학술논문

Longitudinal patient-reported outcomes on genotype-guided irinotecan dosing: feasibility and clinical relevance.
Document Type
Academic Journal
Author
Sorah JD; Lineberger Comprehensive Cancer Center, Chapel Hill, NC 27599, United States.; Division of Oncology, Department of Medicine, University of North Carolina, Chapel Hill, NC 27599, United States.; Deal AM; Lineberger Comprehensive Cancer Center, Chapel Hill, NC 27599, United States.; Stein SI; Lineberger Comprehensive Cancer Center, Chapel Hill, NC 27599, United States.; Jonsson M; Lineberger Comprehensive Cancer Center, Chapel Hill, NC 27599, United States.; Innocenti F; Division of Pharmacotherapy and Experimental Therapeutics, Eshelman School of Pharmacy, University of North Carolina, Chapel Hill, NC 27599, United States.; Turk A; Division of Hematology/Oncology, Indiana University, Indianapolis, IN 46202, United States.; Boles JC; UNC Rex Hematology/Oncology, Raleigh, NC 27607, United States.; Irvin W; Bon Secours Cancer Institute, Richmond, VA 23114, United States.; Basch EM; Lineberger Comprehensive Cancer Center, Chapel Hill, NC 27599, United States.; Division of Oncology, Department of Medicine, University of North Carolina, Chapel Hill, NC 27599, United States.; Sanoff HK; Lineberger Comprehensive Cancer Center, Chapel Hill, NC 27599, United States.; Division of Oncology, Department of Medicine, University of North Carolina, Chapel Hill, NC 27599, United States.; Wood WA; Lineberger Comprehensive Cancer Center, Chapel Hill, NC 27599, United States.; Division of Hematology, Department of Medicine, University of North Carolina, Chapel Hill, NC 27599, United States.
Source
Publisher: Oxford University Press Country of Publication: England NLM ID: 9607837 Publication Model: Print-Electronic Cited Medium: Internet ISSN: 1549-490X (Electronic) Linking ISSN: 10837159 NLM ISO Abbreviation: Oncologist Subsets: MEDLINE
Subject
Language
English
Abstract
Introduction: Standard investigator-based adverse events (AE) assessment is via CTCAE for clinical trials.

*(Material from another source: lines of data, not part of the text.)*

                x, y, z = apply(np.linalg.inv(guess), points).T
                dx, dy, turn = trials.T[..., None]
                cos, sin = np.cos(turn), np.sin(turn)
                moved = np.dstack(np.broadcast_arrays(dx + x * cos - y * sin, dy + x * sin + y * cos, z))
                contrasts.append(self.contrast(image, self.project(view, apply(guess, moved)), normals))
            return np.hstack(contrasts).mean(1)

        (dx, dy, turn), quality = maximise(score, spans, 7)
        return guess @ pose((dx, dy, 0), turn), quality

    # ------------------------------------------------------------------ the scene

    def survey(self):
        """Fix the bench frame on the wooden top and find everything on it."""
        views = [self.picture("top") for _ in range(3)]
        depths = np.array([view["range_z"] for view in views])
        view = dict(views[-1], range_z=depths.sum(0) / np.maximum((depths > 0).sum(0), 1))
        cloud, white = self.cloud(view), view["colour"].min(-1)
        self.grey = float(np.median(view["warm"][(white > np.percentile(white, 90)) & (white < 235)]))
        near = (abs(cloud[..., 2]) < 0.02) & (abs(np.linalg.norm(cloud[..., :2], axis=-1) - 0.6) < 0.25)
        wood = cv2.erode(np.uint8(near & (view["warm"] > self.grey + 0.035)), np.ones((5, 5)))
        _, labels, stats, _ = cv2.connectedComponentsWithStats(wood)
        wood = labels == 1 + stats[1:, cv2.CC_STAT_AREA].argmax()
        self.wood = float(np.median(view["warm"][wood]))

However, including the patient perspective through PRO (patient-reported outcomes) enhances clinicians' understanding of patient toxicity and fosters early detection of AEs. We assessed longitudinal integration of PRO-CTCAE within clinical workflow in a phase II trial.
Materials and Methods: As a sub-study in a phase II trial of genotype-directed irinotecan dosing evaluating efficacy in patients with metastatic colorectal cancer receiving FOLFIRI and bevacizumab, patients reported on 13 AEs generating a PRO-CTCAE form. The primary objective was to estimate forms completed by patients and clinicians at least 80% of time. Secondary objectives were estimating concordance and time to first score of specific symptoms between patient and clinician pairs.
Results: Feasibility of longitudinal PRO-CTCAE integration was met as 96% of patients and clinician-patient pairs completed at least 80% of PRO-CTCAE forms available to them with 79% achieving 100% completion. Concordance between patient and clinician reporting a severe symptom was 73% with 24 disconcordant pairs, 21 involved patients who reported a severe symptom that the clinician did not. Although protocol-mandated dose reductions were guided by CTCAE not PRO-CTCAE responses, the median time to dose reduction of 2.53 months, and the time-to-event curve closely approximated time to patient-reported toxicity.
Conclusion: Longitudinal integration of PRO-CTCAE paired CTCAE proved feasible. Compared to clinicians, patients reported severe symptoms more frequently and earlier. Patient-reported toxicity more closely aligned with dose decreases indicating incorporation into routine clinical practice may enhance early detection of toxicity improving patient safety and quality of life.